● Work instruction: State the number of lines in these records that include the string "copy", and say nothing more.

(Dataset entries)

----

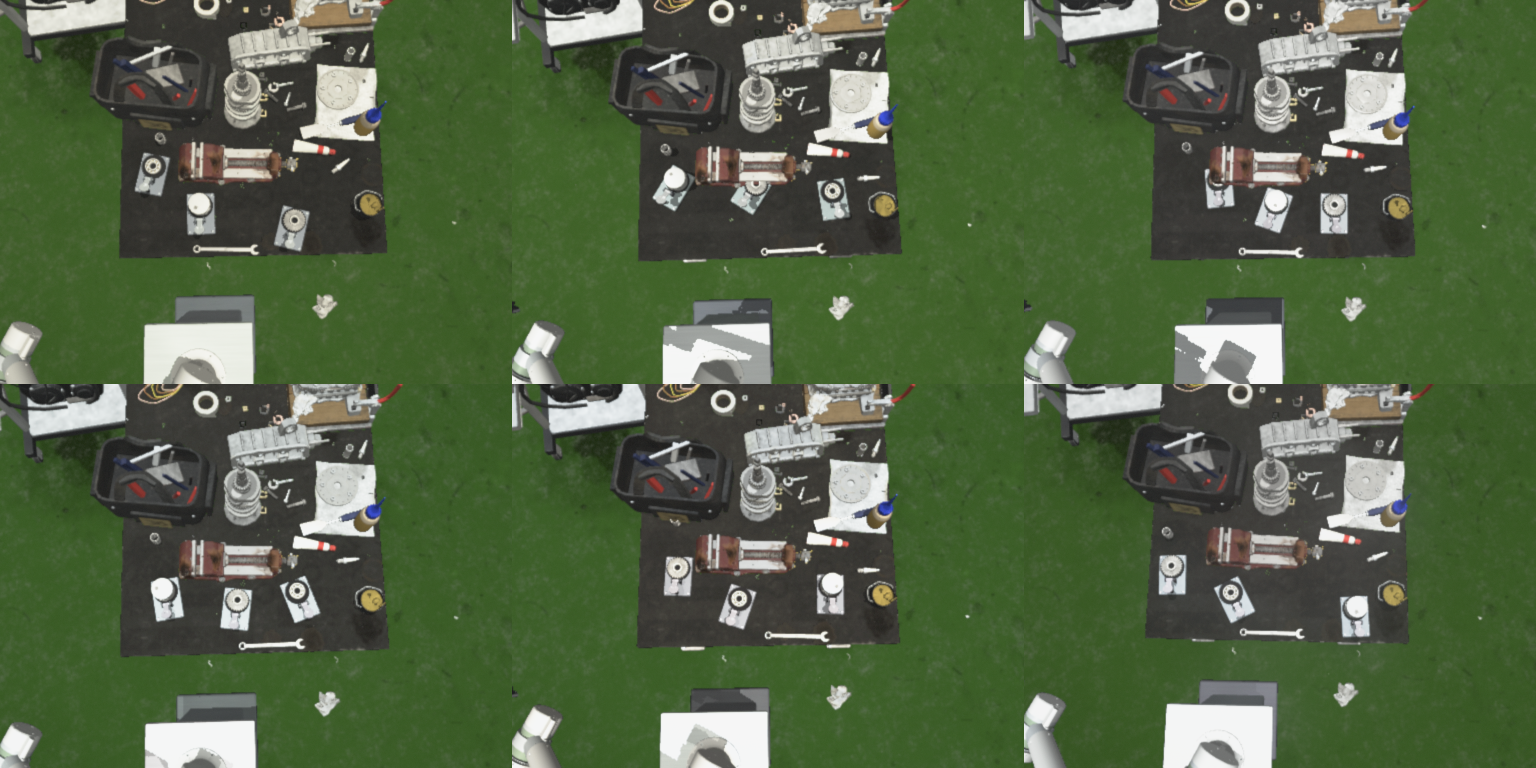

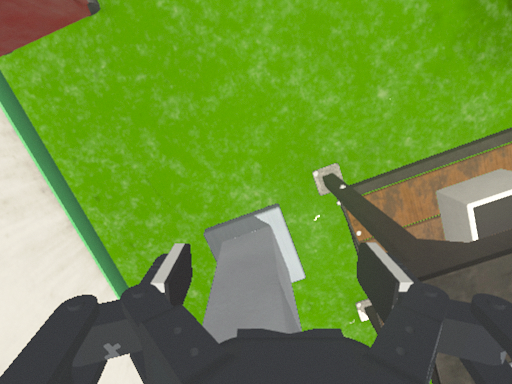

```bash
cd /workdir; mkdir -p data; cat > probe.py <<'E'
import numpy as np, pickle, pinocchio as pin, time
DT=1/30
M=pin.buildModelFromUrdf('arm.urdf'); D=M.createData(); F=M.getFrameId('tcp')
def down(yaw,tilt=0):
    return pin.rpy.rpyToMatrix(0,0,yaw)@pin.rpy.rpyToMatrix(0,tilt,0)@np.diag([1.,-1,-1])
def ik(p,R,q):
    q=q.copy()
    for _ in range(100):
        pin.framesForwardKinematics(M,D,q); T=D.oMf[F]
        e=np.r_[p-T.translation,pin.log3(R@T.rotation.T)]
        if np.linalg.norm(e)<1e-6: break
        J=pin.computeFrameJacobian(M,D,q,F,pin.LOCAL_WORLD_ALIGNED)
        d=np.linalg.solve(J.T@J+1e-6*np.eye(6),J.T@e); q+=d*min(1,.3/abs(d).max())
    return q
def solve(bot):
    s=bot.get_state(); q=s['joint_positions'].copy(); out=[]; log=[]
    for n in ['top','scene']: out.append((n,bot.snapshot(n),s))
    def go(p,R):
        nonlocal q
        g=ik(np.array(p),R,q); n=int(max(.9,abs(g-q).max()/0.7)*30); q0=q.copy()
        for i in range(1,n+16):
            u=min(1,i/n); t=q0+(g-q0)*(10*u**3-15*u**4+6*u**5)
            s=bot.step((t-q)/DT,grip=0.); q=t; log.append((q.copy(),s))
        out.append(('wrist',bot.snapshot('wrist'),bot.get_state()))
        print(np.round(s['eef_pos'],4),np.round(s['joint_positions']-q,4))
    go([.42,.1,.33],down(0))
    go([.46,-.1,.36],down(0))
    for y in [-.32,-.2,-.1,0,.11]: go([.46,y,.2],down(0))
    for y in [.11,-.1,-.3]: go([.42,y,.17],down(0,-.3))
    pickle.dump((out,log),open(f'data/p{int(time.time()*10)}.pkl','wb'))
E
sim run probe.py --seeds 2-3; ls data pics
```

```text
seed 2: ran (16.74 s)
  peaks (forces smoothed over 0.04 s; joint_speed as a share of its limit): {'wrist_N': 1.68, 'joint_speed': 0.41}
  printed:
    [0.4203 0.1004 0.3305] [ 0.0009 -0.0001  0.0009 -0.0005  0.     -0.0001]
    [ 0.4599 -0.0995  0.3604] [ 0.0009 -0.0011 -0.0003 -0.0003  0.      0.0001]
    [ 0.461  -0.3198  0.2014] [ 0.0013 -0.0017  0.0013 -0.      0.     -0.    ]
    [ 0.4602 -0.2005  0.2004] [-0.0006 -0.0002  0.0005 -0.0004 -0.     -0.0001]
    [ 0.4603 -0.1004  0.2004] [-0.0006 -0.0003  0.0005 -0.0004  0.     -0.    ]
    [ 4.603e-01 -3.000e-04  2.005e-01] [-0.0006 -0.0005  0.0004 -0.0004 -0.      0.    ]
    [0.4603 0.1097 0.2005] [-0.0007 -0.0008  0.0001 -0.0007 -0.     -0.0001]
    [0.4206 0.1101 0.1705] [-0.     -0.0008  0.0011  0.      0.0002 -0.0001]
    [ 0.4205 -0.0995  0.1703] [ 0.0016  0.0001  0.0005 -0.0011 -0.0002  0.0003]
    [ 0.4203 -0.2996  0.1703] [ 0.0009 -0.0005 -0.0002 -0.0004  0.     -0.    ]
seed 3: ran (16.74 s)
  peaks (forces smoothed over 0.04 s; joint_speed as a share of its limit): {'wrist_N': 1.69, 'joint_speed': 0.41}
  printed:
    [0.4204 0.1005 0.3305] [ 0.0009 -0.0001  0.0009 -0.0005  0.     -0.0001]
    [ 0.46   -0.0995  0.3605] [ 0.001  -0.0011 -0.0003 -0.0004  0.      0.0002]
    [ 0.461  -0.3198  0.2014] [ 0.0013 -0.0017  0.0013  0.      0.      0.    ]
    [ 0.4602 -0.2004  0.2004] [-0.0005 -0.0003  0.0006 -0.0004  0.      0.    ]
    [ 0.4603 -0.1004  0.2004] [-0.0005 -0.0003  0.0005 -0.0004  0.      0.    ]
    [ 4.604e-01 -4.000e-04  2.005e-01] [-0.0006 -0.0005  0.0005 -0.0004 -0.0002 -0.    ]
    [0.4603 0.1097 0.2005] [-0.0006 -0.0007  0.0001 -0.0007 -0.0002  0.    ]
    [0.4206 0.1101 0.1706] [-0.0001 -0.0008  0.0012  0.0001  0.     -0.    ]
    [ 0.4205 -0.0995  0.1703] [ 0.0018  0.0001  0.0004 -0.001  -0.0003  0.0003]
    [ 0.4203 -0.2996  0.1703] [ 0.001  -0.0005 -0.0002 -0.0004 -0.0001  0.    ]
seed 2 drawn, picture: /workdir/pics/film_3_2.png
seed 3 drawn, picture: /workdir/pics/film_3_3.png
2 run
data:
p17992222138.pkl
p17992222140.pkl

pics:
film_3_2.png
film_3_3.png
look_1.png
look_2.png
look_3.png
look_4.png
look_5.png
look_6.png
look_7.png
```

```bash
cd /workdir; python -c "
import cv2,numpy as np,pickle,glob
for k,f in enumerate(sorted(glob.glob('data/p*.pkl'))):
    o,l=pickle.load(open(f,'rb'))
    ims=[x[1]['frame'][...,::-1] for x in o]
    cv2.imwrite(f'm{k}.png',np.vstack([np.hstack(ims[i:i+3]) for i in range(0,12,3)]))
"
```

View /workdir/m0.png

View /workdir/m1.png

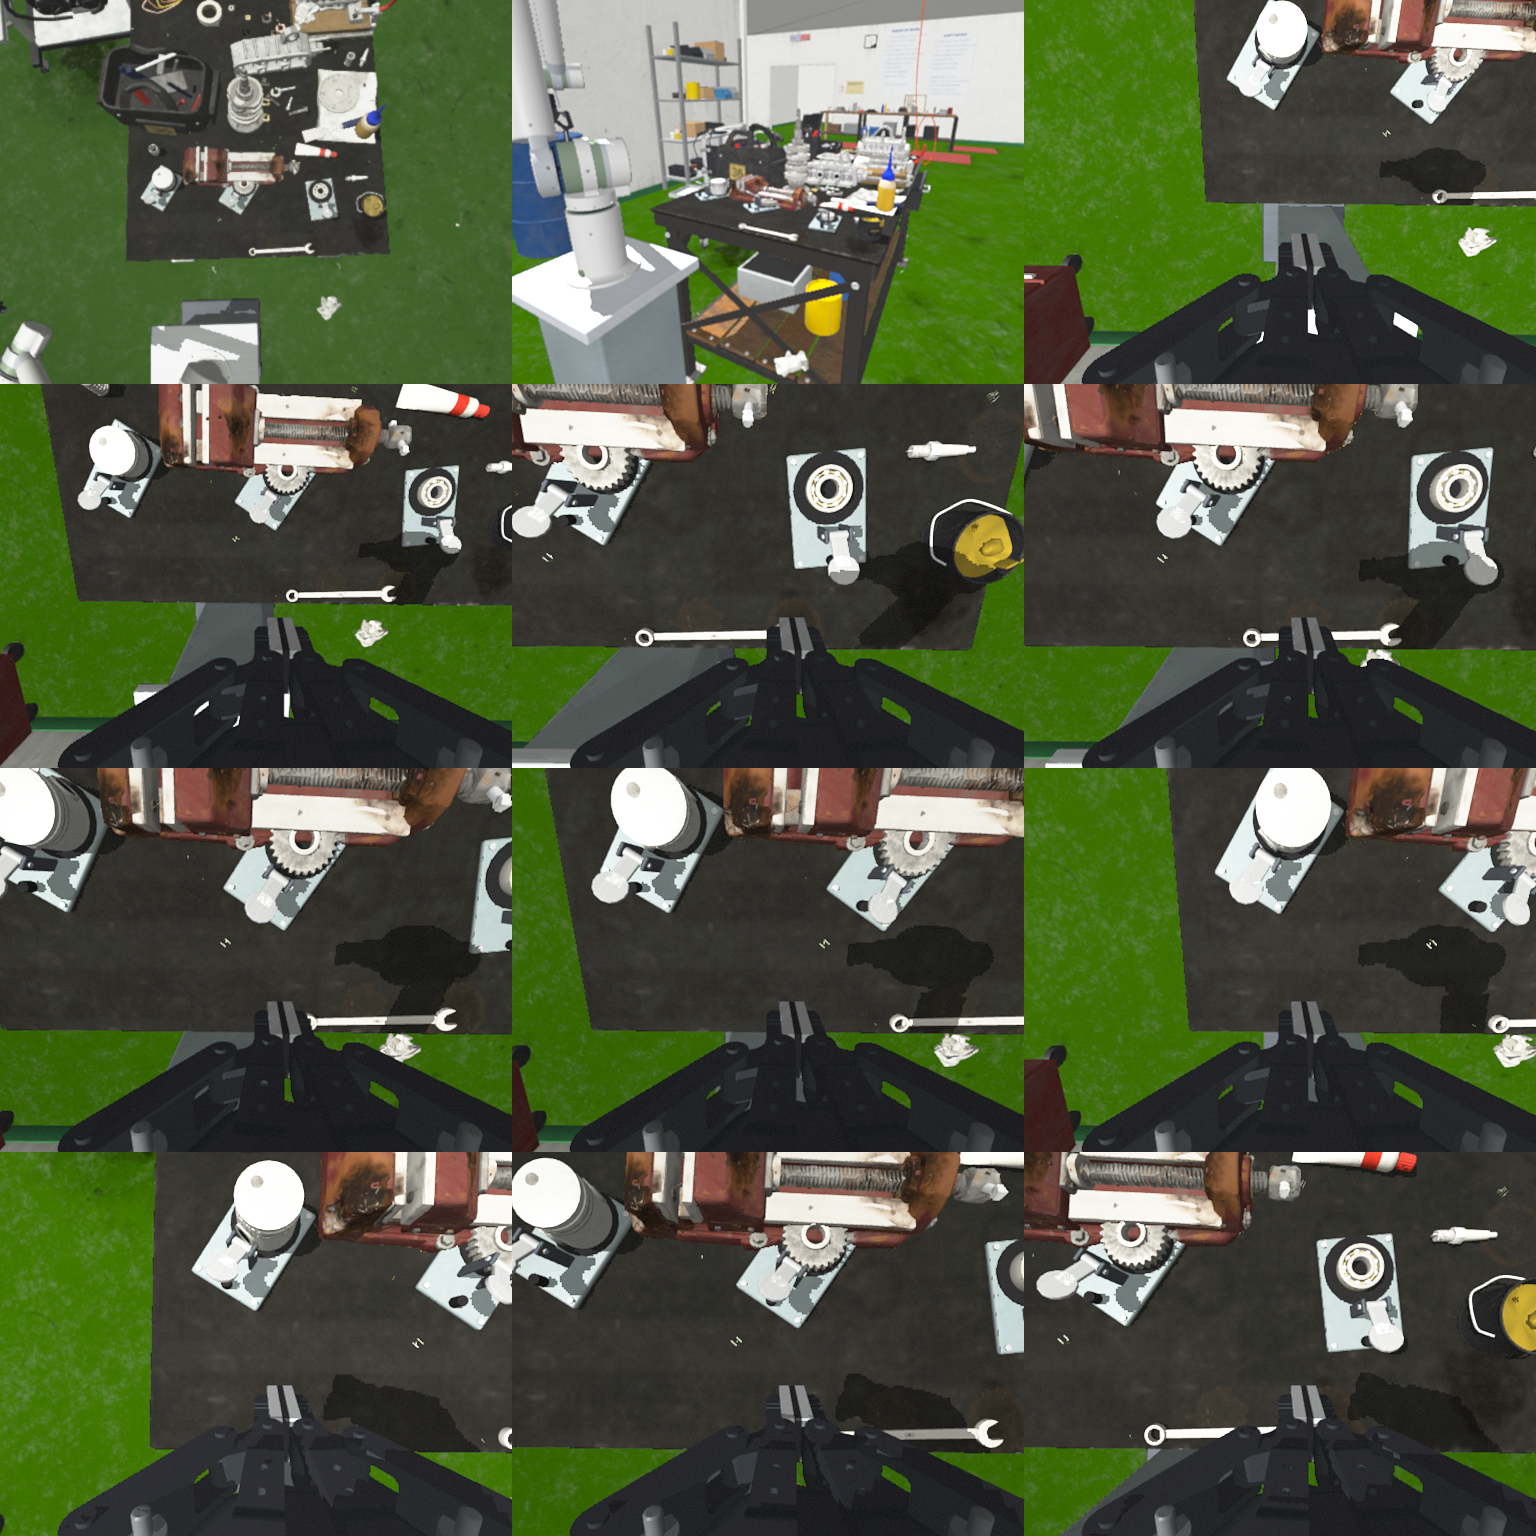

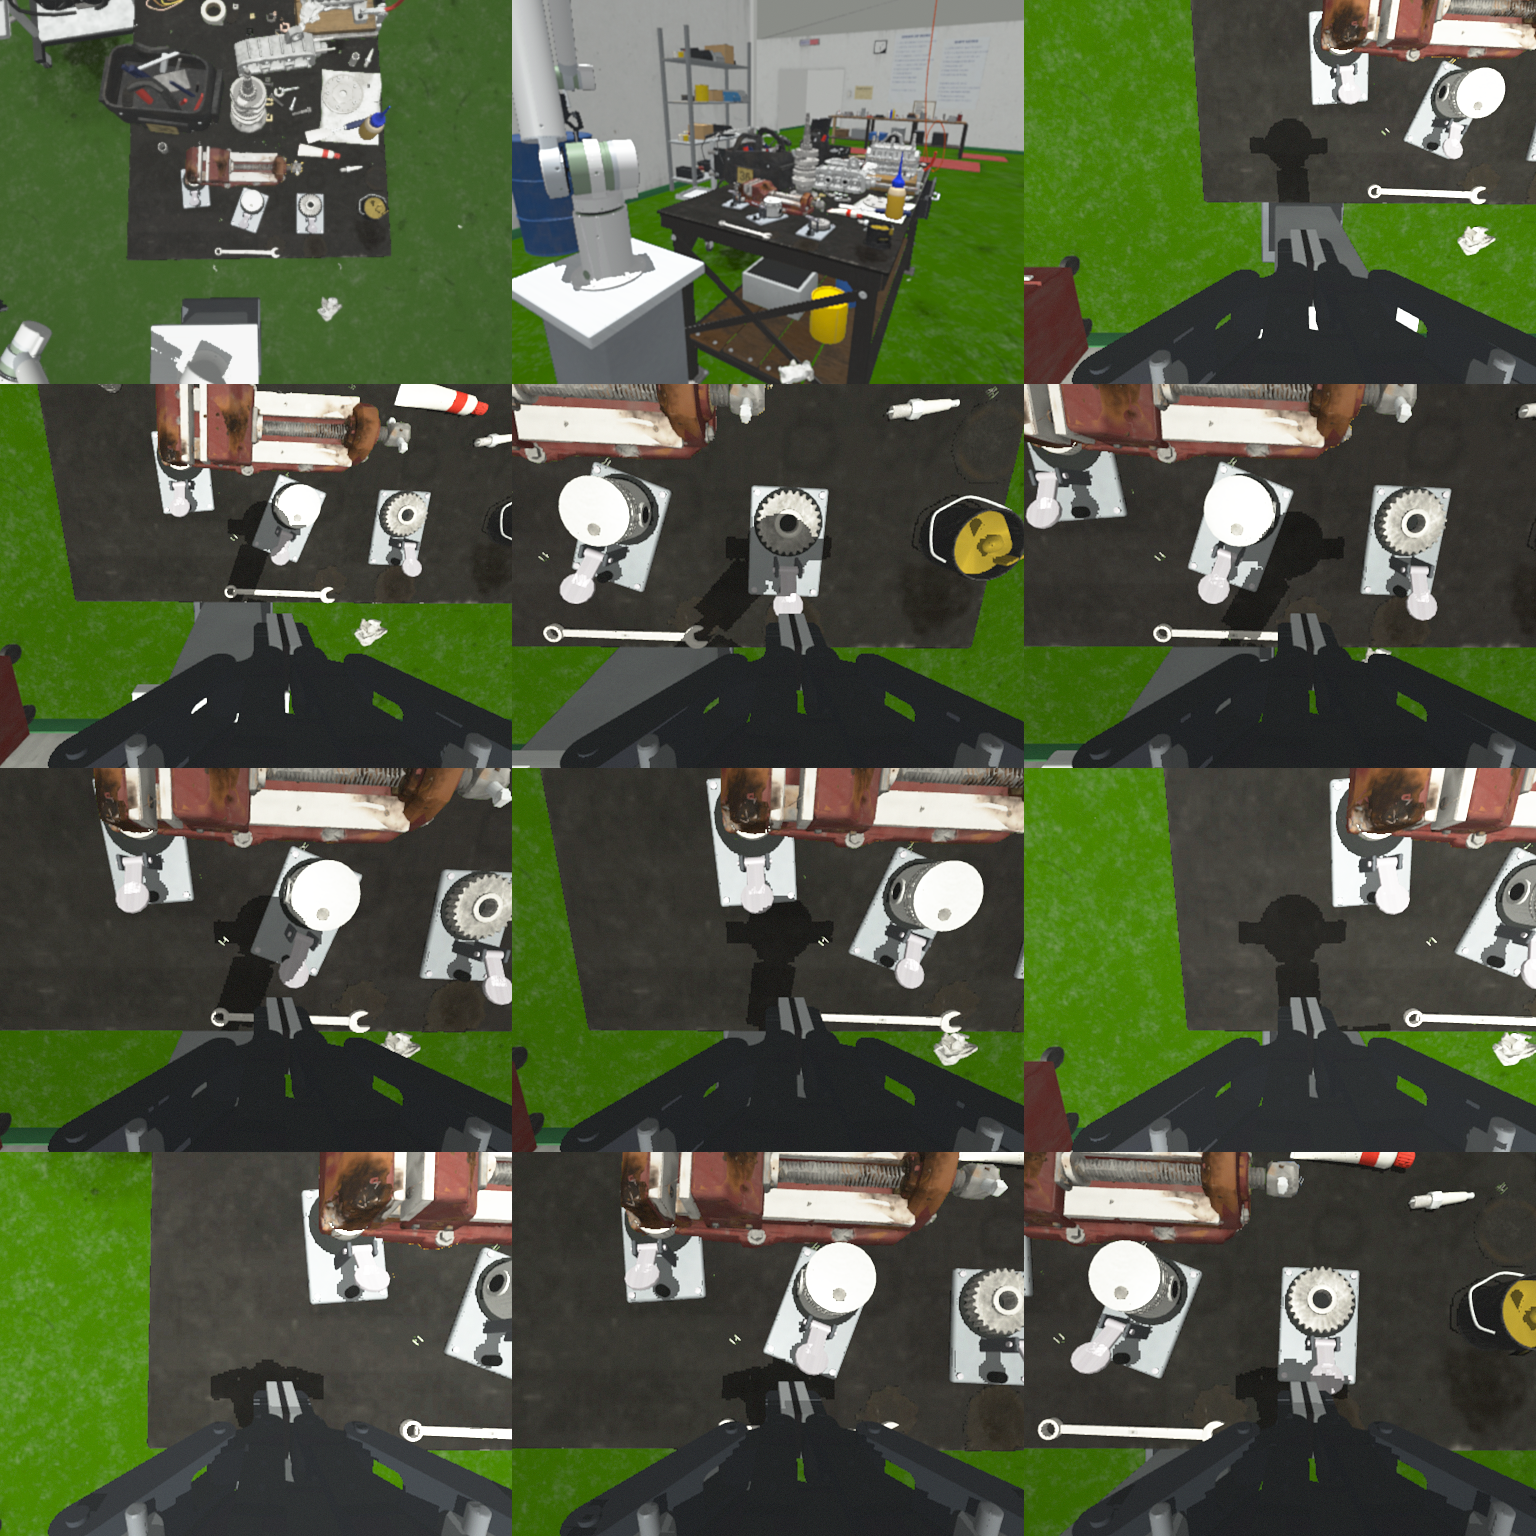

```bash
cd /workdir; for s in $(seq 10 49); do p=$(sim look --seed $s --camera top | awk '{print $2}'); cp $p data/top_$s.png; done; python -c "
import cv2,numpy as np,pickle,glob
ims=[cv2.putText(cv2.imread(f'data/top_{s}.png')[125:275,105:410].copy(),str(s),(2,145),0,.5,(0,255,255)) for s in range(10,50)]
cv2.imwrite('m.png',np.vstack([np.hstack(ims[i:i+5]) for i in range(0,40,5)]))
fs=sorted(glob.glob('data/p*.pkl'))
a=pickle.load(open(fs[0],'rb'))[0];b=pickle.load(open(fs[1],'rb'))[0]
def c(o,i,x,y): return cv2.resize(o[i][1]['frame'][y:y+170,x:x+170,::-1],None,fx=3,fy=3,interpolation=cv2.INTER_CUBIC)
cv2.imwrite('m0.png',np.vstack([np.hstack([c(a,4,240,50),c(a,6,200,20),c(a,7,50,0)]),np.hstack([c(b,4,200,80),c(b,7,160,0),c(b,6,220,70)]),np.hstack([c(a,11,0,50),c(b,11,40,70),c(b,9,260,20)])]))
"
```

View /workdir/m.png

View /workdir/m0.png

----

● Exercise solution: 5